You have to think you are the center of the Universe to think tragedy
is personally addressed to you.

Typically the Inexperienced soberly concludes: “If God lets this kind
of thing happen, I don’t want that God.” Consider instead Etty Hillesum,
writing her great work “An Interrupted Life,” as the Nazi SS approached her
apartment flat in Amsterdam: “I have found that God is not accountable to us.”

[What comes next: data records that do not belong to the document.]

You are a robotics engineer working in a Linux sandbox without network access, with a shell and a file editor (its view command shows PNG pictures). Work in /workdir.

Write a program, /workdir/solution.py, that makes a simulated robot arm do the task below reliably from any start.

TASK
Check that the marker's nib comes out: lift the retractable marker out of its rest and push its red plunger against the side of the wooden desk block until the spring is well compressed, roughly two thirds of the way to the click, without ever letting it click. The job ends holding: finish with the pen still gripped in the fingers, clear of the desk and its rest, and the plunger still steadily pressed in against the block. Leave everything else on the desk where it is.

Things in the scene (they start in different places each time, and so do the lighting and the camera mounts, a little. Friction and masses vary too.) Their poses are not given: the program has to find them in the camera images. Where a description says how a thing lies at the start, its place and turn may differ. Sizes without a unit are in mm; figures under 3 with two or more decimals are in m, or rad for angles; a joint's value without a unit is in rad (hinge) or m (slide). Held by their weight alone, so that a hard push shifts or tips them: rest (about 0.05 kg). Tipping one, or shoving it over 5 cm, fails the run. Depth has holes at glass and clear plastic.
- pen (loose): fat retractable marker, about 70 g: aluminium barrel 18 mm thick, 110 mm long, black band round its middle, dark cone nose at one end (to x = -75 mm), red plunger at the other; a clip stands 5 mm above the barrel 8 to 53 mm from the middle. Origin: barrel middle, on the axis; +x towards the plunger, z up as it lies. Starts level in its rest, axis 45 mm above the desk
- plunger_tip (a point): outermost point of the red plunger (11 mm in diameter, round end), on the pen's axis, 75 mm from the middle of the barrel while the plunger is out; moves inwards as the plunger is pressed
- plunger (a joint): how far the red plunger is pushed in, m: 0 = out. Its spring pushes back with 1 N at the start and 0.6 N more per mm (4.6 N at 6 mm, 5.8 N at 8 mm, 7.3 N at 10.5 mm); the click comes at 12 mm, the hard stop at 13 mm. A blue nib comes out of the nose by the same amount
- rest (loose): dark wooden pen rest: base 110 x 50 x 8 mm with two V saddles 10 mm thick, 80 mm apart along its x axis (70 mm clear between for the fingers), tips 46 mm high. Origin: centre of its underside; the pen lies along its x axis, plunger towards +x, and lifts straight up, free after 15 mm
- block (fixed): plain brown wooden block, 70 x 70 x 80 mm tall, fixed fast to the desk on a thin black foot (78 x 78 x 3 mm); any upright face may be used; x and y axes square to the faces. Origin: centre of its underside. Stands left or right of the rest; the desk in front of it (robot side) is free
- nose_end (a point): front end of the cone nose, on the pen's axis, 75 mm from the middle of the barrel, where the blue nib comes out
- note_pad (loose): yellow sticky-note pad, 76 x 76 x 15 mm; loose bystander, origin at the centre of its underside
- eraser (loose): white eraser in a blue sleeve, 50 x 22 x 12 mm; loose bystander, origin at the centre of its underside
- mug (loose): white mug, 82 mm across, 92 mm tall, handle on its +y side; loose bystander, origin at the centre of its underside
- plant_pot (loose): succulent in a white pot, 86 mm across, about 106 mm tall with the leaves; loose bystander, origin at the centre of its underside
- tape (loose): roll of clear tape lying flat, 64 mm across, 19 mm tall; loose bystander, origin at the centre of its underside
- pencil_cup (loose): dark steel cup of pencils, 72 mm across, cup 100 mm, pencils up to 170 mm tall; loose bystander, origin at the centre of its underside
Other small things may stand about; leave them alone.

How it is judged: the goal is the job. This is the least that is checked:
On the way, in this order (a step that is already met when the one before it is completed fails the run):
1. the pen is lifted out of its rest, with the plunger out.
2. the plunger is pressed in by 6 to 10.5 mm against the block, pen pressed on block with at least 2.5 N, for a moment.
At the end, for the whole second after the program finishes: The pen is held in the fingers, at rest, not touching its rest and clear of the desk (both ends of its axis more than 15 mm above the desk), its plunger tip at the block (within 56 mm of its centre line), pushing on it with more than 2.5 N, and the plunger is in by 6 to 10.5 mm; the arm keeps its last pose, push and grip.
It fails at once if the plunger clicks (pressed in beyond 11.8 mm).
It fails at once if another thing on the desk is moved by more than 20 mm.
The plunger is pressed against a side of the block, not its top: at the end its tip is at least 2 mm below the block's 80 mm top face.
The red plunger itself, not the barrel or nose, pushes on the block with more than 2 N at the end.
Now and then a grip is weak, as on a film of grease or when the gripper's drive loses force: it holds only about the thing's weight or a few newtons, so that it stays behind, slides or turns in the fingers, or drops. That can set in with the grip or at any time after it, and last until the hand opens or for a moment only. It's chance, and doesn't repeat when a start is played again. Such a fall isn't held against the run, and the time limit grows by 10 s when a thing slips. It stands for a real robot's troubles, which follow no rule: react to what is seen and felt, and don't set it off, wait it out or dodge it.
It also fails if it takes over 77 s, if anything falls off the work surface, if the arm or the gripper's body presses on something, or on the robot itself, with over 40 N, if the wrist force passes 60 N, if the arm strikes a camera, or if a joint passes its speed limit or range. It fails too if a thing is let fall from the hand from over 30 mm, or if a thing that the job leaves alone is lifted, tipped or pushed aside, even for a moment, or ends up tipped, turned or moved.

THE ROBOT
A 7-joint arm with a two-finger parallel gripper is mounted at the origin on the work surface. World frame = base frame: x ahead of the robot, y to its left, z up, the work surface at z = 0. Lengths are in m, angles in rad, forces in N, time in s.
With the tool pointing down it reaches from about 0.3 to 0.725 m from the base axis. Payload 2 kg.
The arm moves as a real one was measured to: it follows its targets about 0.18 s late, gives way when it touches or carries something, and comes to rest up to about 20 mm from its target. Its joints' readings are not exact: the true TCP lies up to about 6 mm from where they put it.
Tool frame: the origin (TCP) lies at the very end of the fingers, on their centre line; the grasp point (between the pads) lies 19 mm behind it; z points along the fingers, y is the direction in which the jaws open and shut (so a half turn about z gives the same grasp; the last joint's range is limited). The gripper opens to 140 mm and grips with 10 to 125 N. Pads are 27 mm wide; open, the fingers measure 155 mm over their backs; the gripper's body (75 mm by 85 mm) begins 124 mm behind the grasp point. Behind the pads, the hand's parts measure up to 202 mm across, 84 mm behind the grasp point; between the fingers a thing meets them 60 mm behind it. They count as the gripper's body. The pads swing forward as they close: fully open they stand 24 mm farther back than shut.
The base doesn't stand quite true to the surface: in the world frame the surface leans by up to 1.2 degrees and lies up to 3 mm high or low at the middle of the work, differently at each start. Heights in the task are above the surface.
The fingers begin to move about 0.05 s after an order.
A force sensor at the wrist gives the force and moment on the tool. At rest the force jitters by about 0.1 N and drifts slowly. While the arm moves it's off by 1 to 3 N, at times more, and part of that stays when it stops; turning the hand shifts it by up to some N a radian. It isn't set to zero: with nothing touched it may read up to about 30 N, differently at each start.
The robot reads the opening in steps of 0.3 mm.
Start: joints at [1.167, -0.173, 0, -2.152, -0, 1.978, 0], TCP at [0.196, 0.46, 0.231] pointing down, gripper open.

We can drain this swamp of fear by meditating on the painful
simplicity of death, that the only place our decisions have any dominion is the here and now, and that the only sanctuary we have is in our mind. But it
sometimes needs to be fumigated.

We learn from the greatest people among us such as Mother Theresa, the
Dalai Lama, and Thich Nhat Hahn. Each urges us to love and live, here and
now, not sweating the small stuff.

Thich Nhat Hahn had been leading efforts to rebuild bombed villages
during the Vietnam war. A village was leveled for the fourth time. He buried his face in his hands. To a concerned friend, he said “I am breathing on my
anger. I am taking care of it.”

Mother Theresa dismisses “Why’s” and inaction: “People are
unreasonable, illogical and self centered – Love them anyway. If you do good, people will accuse you of selfish ulterior motives, do good anyway. If you are successful, you win false friends and true enemies – succeed anyway. The good you do today will be forgotten tomorrow – do good anyway. Honesty and frankness make you vulnerable – be honest and frank anyway.”

The Griever of death focusses on each day as it comes, building a
greater sense of control and dominion, fed by love and hope.

Keeping grief from panicking, running throughout the Universe for
reasons is the first step. If we are willing to go “through the stone door,” time takes all remaining steps for us. And grief from death will relax into
wisdom.

“It went searching through all space for nothingness, till it had no
weeping left. It lay at the bottom of all things. Utterly worn out, utterly
clear.”

Mastering fear is to accept the horror constructively making the
unknown known, so it doesn’t become a wicked undertow to the sparkling and turbulent flow of life.